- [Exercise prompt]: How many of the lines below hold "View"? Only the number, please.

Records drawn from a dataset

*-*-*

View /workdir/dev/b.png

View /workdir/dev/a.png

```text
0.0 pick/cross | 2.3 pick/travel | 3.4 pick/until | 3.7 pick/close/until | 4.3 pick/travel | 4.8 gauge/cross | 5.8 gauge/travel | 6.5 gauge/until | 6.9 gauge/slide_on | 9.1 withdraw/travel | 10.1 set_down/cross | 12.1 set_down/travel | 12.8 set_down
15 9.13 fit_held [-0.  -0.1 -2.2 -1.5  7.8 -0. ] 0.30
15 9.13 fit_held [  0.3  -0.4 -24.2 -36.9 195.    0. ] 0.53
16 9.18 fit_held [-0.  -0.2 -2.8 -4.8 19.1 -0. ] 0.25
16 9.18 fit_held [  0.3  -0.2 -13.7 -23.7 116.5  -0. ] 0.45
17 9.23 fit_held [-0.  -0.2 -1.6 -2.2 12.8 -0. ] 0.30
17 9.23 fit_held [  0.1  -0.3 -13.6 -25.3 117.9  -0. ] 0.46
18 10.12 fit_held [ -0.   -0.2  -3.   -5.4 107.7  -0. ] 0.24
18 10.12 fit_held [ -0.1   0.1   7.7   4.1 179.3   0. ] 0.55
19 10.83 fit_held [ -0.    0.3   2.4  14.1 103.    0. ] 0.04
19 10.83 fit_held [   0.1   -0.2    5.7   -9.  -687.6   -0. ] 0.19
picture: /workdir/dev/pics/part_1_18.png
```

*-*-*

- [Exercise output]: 2